What button is jump?
Programming is an amazing job. It can also be extremely stressful. There are few industries that move as quickly and completely as programming, especially web programming. Were you using Rails five years ago, ten years ago, fifteen years ago? Five years ago Ruby web devs still had to choose between merb and Rails 2. Ten years ago Rails wasn’t even publicly available. Fifteen years ago and I don’t think it was even a glint in DHH’s eye: we were all coding Java and mod_perl in caves and wielding blunt objects.
The pace isn’t slowing down. Rails 4 will be out soon, and there are plenty of other frameworks that you could be keeping up with to mine for implementation ideas if nothing else. Thanks to the advent of mobile platforms there are now more browsers to target, not less.
Even within the Rails framework there’s a lot to keep up with. The latest in cutting edge domain modeling. Two Rails stacks, using plain old Ruby objects, the service layer, testing testing testing.
To both experienced and new programmers it’s hard to even know where to begin. Programming news can be a source of stress and anxiety. That’s no fun. I want you to have fun, so here’s what works for me. Let’s start at the beginning: how I learn.
Embrace failure as a means to learn
Videogamers embrace failure as a requirement for progress. No matter how easy the videogame is you will fail at some point before you reach the end. In a videogame, failure is the primary mechanism for learning. Learning how a game “works” and what it expects. The same method can be used to learn a new programming language, framework, or technique.
When there’s a new technique I want to try, or a new gem I saw on Railscasts, or I want to explore a programming idea I heard I’ll just create a blank directory. Usually I won’t even give it a proper name, because naming is hard. Then I make it my mission to write bad code. I don’t just ignore or disregard mistakes, I set out with the goal to make mistakes. Once I’ve done it all wrong, then I can spiral in towards actually understanding what’s going on.

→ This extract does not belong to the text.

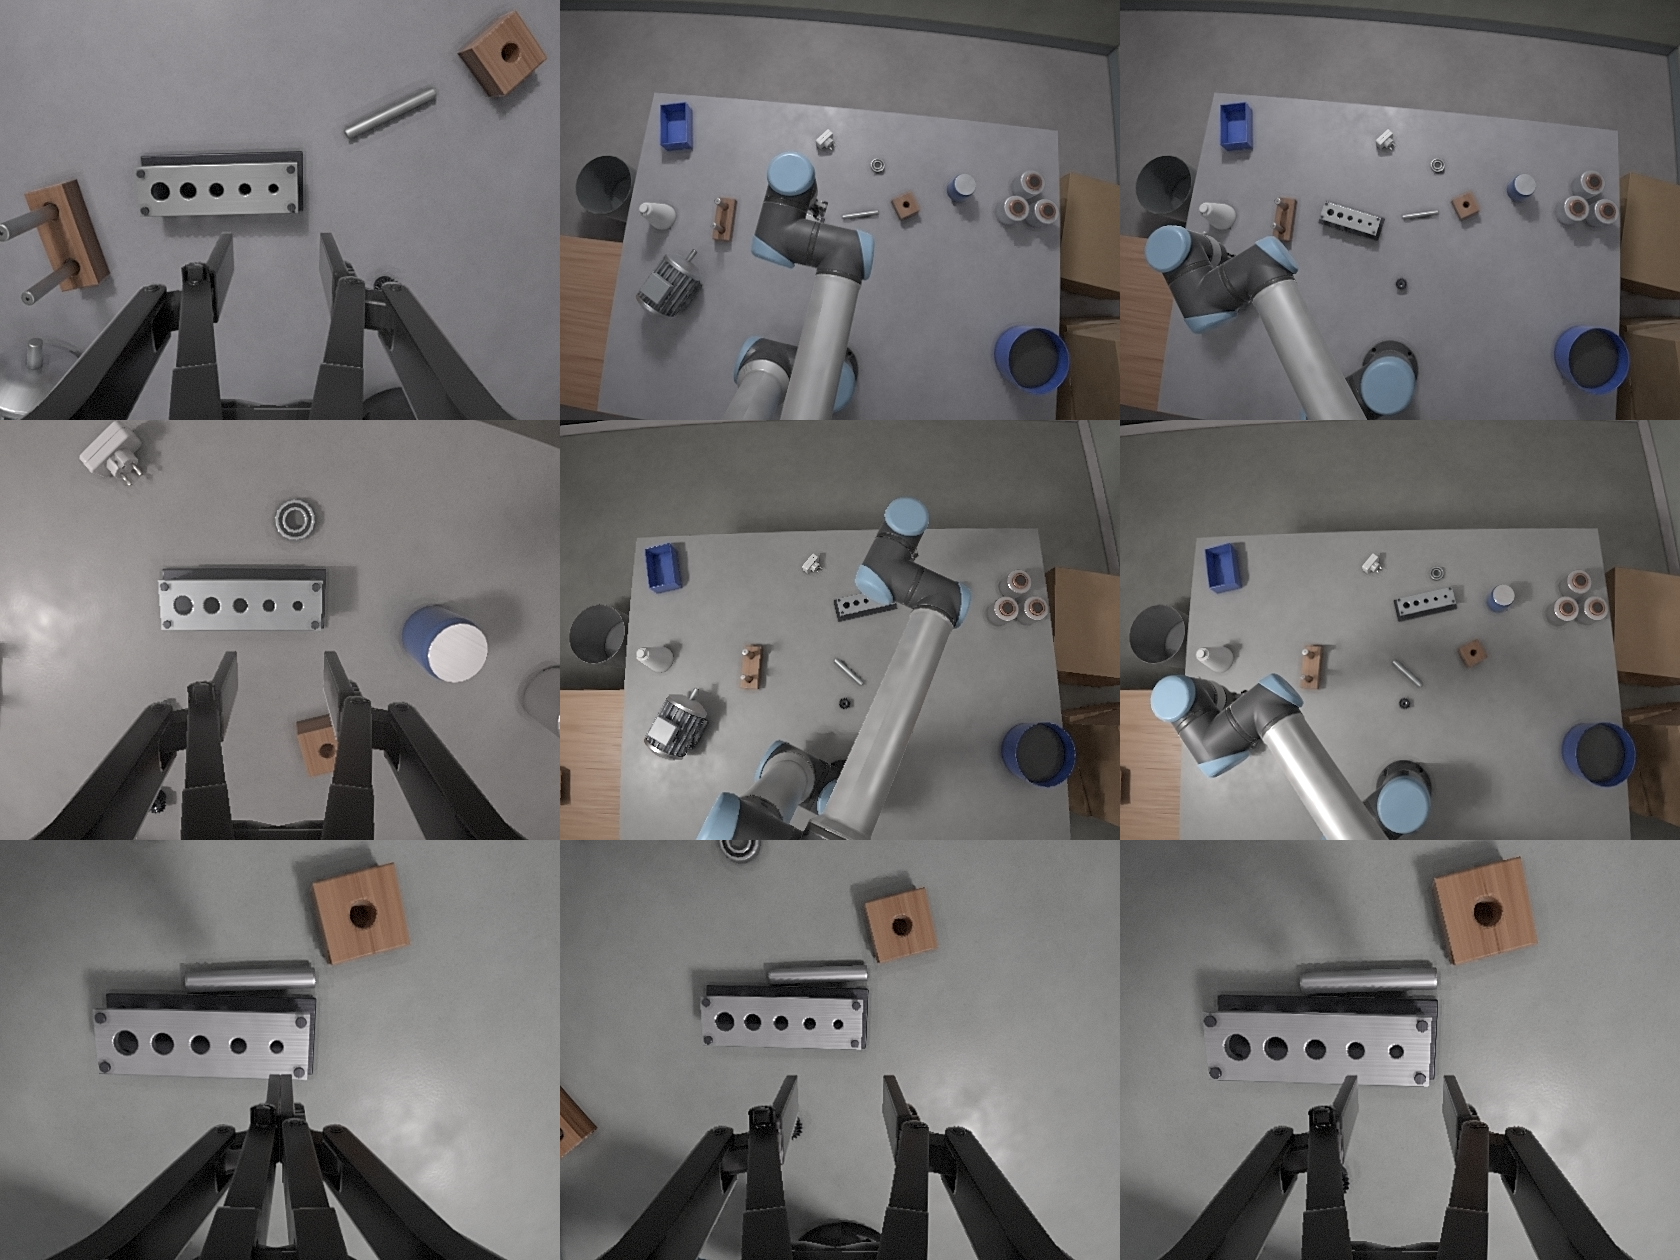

Want to know Rails? Break it. Break it to pieces. Delete all of application.rb and see what happens. Create controllers that pull data from files instead of databases. Create views that initialize variables and contain huge swaths of business logic. Create models that contruct HTML and JavaScript. Tie it all together with duct tape and CoffeeScript. Test nothing, test everything. Build models that only contain one field. Build a model that houses every piece of data your application could possibly need.
I find that if I think too much about how to best approach even a simple learning experiment I’ll start overanalyzing every little thing: will this directory/application name make sense in six months? Am I coding X in the best possible way? etc. This is a trap!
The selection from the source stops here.